The loss of a family member is a truly devastating event, especially if you have fond memories of them. If they left behind a will or trust, leaving you as a beneficiary or executor, you likely have a lot of questions about probate accounting.
You shouldn’t have to be left hanging when dealing with tricky legal terms. Here’s what you should know:
3 phases of probate accounting
Probate accounting is the detailed accounting of all transactions in an estate. There are three steps to probate accounting:
- Taking inventory: There will need to be a report of all assets in an estate at fair market value and any debts left behind. The report will eventually be filed to the court. Those assets have to be located and safeguarded for the time being. Any debts owed to the estate have to be collected.
- Keeping records: There needs to be some footprint left behind that shows the history of purchases and sales. Without a transaction record, it may be hard to prove what’s been done with the estate. This means opening a checking account for the estate to hold liquid assets as they’re received and pay the estate’s debts.
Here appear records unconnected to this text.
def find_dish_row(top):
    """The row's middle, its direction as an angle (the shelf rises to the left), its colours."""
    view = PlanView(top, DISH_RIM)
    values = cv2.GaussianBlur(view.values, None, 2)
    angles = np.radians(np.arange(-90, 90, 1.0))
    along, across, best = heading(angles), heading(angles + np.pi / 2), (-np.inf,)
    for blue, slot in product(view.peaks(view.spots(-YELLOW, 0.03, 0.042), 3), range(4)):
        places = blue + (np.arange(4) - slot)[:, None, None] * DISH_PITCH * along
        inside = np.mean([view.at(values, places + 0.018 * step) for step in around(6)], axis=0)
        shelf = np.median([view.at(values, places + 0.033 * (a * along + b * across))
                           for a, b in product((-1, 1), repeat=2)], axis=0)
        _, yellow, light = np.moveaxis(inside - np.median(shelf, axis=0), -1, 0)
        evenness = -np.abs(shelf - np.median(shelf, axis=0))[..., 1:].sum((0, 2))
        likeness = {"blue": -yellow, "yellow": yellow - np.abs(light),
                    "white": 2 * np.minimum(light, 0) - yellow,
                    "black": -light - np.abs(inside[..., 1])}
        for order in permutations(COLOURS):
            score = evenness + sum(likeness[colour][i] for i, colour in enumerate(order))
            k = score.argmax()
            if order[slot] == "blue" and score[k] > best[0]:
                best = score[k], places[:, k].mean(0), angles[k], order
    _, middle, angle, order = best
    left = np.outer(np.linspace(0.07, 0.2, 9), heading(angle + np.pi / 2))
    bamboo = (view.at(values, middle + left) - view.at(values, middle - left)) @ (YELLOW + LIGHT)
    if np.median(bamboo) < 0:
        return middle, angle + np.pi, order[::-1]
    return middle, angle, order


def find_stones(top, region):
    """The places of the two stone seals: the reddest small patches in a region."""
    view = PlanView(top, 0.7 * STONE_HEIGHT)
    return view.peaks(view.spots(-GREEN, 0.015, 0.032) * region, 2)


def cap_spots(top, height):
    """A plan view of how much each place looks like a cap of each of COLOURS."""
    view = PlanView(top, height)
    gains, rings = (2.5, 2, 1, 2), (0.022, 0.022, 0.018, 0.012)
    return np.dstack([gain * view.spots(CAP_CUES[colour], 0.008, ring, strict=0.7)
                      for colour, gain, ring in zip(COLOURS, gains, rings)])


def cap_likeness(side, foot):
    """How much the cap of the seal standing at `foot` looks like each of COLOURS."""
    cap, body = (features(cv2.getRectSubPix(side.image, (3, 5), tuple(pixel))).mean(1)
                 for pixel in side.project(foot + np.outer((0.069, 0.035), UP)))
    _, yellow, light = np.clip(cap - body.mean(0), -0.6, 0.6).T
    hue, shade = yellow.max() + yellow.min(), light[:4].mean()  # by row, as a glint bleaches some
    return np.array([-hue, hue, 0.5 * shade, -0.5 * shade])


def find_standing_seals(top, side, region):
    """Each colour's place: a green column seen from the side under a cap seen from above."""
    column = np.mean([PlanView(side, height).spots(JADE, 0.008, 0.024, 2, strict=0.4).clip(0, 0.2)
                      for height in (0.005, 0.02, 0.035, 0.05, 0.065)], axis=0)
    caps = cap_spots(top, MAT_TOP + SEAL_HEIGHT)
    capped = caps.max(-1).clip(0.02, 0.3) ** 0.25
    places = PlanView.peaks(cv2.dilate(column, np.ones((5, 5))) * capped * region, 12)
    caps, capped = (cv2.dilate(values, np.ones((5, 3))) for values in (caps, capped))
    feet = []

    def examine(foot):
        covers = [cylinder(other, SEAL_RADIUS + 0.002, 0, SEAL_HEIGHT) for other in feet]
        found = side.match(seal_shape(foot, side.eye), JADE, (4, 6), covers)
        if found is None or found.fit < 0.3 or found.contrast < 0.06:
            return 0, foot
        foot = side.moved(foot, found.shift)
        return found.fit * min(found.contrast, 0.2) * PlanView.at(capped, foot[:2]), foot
- Final accounting: The report will be filed to the court after all assets are accounted for, debts paid and necessary property sold. Any assets left will then be distributed to the heirs. Part of the executor’s job is determining what’s left to distribute after the funeral expenses and other valid debts are handled.
It is necessary that the probate accounting depicts a complete and accurate listing of transactions. If the accounting is wrong or not filed in a timely manner, a beneficiary may dispute it.
Probate accounting isn’t easy and can add a great deal of confusion and frustration to an already distressing time. When it comes to probate accounting, it’s often best to seek experienced legal help.